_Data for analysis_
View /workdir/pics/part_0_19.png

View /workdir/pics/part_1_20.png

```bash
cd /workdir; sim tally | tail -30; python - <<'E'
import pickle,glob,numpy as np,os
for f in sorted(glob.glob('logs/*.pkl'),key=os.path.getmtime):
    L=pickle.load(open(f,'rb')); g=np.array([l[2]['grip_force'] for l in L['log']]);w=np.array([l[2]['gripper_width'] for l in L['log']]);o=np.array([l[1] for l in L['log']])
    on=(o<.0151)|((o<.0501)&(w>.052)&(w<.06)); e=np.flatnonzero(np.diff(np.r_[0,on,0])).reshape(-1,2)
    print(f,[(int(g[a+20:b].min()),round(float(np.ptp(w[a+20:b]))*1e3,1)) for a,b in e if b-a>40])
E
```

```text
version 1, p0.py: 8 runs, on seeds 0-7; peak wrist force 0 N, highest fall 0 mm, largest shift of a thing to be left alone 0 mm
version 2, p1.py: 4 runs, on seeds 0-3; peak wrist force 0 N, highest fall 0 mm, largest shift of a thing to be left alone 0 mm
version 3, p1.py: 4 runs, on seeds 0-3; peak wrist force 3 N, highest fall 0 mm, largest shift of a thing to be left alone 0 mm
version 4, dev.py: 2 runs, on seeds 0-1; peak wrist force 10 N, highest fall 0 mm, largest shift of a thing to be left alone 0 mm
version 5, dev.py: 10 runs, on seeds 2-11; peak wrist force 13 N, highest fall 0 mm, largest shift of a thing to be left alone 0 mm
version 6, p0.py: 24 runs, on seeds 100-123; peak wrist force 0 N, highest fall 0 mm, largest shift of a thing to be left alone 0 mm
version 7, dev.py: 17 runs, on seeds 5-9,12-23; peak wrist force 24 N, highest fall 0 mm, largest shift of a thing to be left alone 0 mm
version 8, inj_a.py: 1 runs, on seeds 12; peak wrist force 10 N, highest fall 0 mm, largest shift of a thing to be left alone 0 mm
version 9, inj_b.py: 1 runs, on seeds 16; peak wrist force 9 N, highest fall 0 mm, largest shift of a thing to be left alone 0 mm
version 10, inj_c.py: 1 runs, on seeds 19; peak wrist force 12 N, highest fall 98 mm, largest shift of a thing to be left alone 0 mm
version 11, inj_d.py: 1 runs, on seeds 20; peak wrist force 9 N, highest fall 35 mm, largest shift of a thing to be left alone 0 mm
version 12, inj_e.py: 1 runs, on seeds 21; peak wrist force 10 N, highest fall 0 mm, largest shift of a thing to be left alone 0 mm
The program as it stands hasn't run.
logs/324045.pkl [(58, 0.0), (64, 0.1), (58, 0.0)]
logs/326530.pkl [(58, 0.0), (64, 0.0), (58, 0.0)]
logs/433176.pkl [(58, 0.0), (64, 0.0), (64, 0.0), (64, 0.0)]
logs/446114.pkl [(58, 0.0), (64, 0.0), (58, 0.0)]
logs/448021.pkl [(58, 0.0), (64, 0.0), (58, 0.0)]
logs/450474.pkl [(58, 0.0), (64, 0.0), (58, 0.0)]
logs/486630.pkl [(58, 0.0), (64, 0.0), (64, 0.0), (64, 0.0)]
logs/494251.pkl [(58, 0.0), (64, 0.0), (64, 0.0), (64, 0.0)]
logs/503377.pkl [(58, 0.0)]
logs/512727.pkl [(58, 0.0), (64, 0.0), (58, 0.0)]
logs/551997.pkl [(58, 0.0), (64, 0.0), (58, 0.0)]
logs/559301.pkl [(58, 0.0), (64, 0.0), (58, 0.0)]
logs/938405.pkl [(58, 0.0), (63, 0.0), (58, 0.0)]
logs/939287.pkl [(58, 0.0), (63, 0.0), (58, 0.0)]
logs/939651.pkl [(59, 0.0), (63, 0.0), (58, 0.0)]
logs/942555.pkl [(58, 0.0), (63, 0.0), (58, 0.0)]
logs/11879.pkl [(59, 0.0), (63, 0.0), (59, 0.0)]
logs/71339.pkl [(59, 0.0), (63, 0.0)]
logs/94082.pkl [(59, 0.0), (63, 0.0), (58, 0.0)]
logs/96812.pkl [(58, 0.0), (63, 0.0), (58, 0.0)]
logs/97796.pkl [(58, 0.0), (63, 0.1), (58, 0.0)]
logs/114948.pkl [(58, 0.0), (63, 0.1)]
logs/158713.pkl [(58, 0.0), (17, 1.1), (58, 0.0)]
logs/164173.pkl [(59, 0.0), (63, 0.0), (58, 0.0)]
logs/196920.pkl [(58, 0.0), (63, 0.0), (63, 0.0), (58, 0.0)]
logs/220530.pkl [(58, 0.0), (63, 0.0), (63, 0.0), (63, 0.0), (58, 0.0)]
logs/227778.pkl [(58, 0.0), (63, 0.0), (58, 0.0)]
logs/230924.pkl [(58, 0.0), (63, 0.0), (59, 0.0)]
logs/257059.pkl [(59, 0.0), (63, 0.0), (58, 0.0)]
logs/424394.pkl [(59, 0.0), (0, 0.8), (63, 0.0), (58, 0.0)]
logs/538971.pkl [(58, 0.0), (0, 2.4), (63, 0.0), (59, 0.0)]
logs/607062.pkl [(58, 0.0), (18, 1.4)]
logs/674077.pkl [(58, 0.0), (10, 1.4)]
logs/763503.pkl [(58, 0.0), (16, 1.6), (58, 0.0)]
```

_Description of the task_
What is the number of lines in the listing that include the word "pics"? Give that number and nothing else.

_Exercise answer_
2